Public Comment

Downtown for the 1%?

By Stewart Jones
Friday March 09, 2012 - 01:12:00 PM

We are poised to be an international center for the development of new environmental technologies… That opportunity grew with the award of a $500 million biofuels research center to UC Berkeley and Lawrence Berkeley National Lab two weeks ago.

—Mayor Tom Bates, February 2007

Mr. Li, a humanitarian leader and visionary, acts upon the values that emanate from his own life.

—UC Chancellor Robert Birgeneau, October 2011

Of course you have noticed Berkeley’s two new high tech research laboratories looming over Oxford Street, at Hearst Avenue — one on the UC Campus and one in the Downtown. Even though they are big buildings they remain mostly a mystery to everyone. 

First: Li Ka-Shing Center for Biomedical and Health Sciences 

On the east side of Oxford Street stands UC’s Li Ka-Shing Center for Biomedical and Health Sciences, designed to fit into any high-tech research park. It replaces Warren Hall and an idyllic spot where old oaks once snaked above worn footpaths at the West Campus entrance. Its massive façade of stainless steel, expanses of blank concrete and green glass rises 5 stories (yet over 100 ft in height to accommodate electrical connectors, pipes, and air ducts in the labs on each floor), with one underground level (for animal testing), spreading out over an area of 200,000 sq. ft. 

Opened in January, its vast interior spaces are planned to accommodate innovative undergraduate coursework and training, as well as to accommodate scientists from around the world undertaking new biomedical research methods, particularly in the use of cultured stem cells. Such science is expected to advance the University’s ongoing alliance with corporations investing in and developing patents for both private and public interests. 

It is fascinating to learn that the major donor Li Ka-shing is China’s richest citizen and ranked number 11 on Forbes The Richest People on the Planet. Currently a resident of Hong Kong, Mr. Li built his fortune on supplying the world with plastic flowers (i.e. the largest manufacturer and exporter of plastics in Hong Kong). Today his fortune includes a majority holding in Husky Energy, the Canadian oil mining and exploration company that has entered into a multi-billion dollar joint venture with BP called the Sunrise Oil Sands Project (a major proponent of the Keystone Pipeline) in Alberta, Canada. 

Second: Helios Energy Research Facility 

Across Oxford Street, within the Downtown, stands the nearly finished Helios Energy Research Facility, another massive state-of-the-art research laboratory. This 63,600 sq. ft. building, again featuring an exterior of high tech glass and wall panels, is five stories, but rises 110 ft. to equal 8 stories. It is being constructed to accommodate the University’s precedent setting $500 million research agreement with the BP corporation — Mr. Li’s partner in the Tar Sands venture. 

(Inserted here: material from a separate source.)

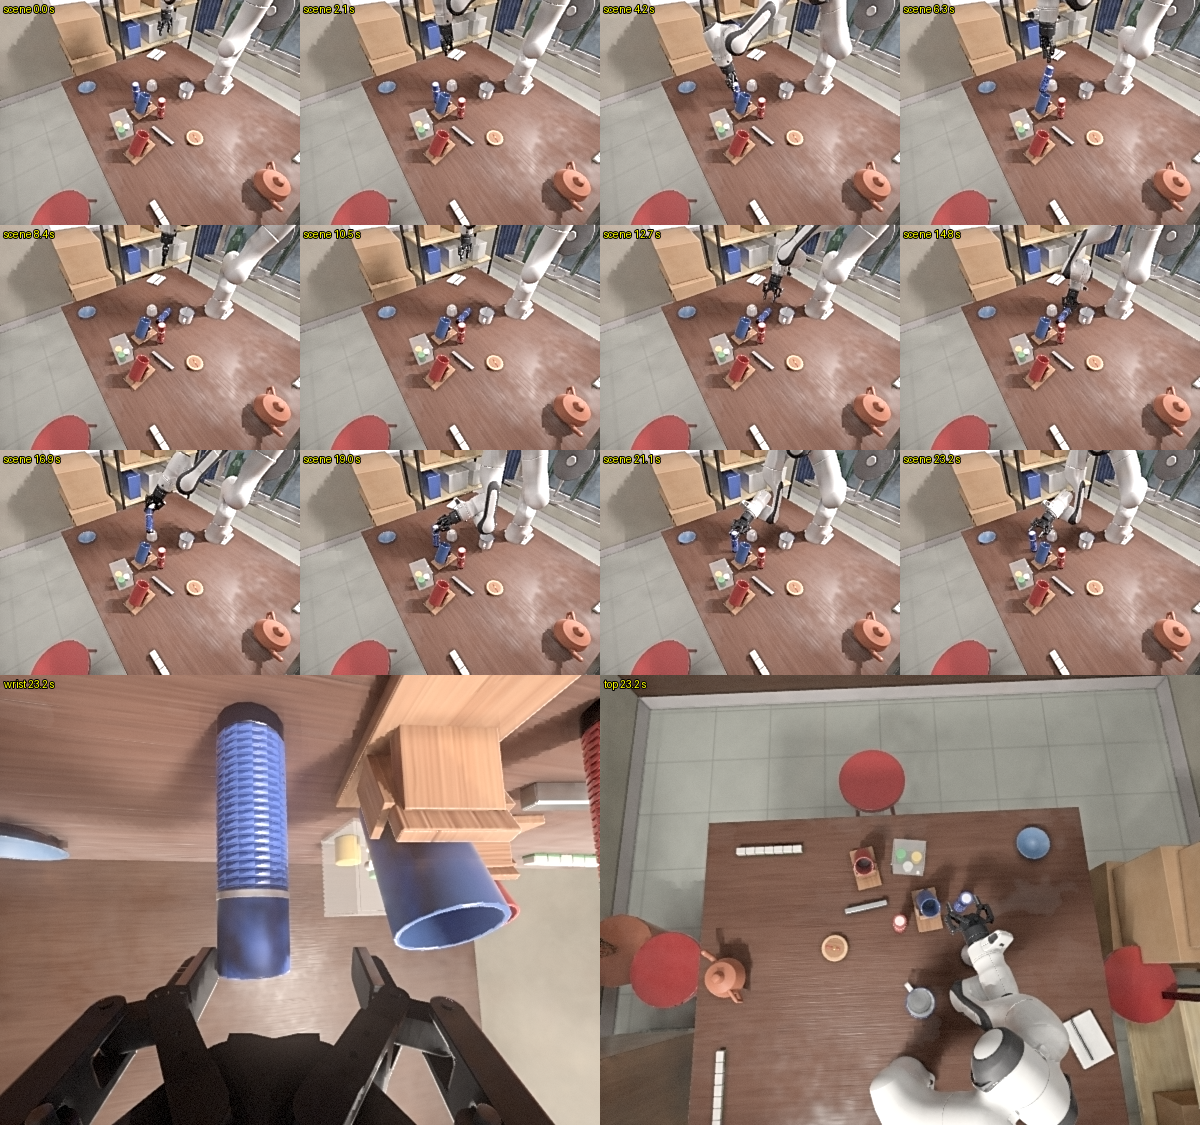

The UC-BP agreement was negotiated in 2007, without informed public debate, by Steven Chu the Director of LBNL, now Secretary of the Department of Energy. The agreement launched a new paradigm for academic and scientific research at the University. It established that in exchange for corporate investments the University would entitle corporations to use facilities, infrastructure, and personnel to subsidize private for-profit business. Specifically, the UC-BP agreement funds the Energy Biosciences Institute (EBI) which will be centered at the Helios building, entitling BP to specify research priorities and to manage and control research collaboration that might lead to significant discoveries (patents). It can be assumed that EBI intends to use genetic engineering to develop and patent genetically modified biofuels grown on cheap land in developing countries (Africa and Latin America) and new types of genetically engineered microbes designed for multiple uses, including microbes to be used for extracting oil locked in the tar sands of Alberta. 

Are the Li Ka-Shing Biomedical Center and Helios Energy Research Facility the prototype for Berkeley’s future? 

As a matter of fact, a new new Downtown Plan will be on the Council’s agenda this spring. It is almost certain that it will be guided by the secret City (Mayor Bates)/UC Settlement of 2005 which mandated a new Downtown Plan designed to accommodates the University’s needs and anticipated oversized buildings, such as the Biomedical Center and Helios building. (It is worth noting that the Settlement could be nullified and voided at anytime if there were five votes on the City Council to do so.) 

Furthermore, the Biomedical Center and Helios buildings not only radically change the direction of the Downtown, but they also deplete the City’s resources. Because the University pays no property taxes and because the University barely compensates the City for its use of services and infrastructure, UC’s impacts weigh unfairly on Berkeley’s tax-payers. The City infrastructure is already compromised and its budget is increasingly a mystery, including a looming 310 million dollars in unfunded liabilities. How can the City Council and its Planning Department in good conscience support the expansion of a global scientific research park in our City on the behalf of the 1% for free?!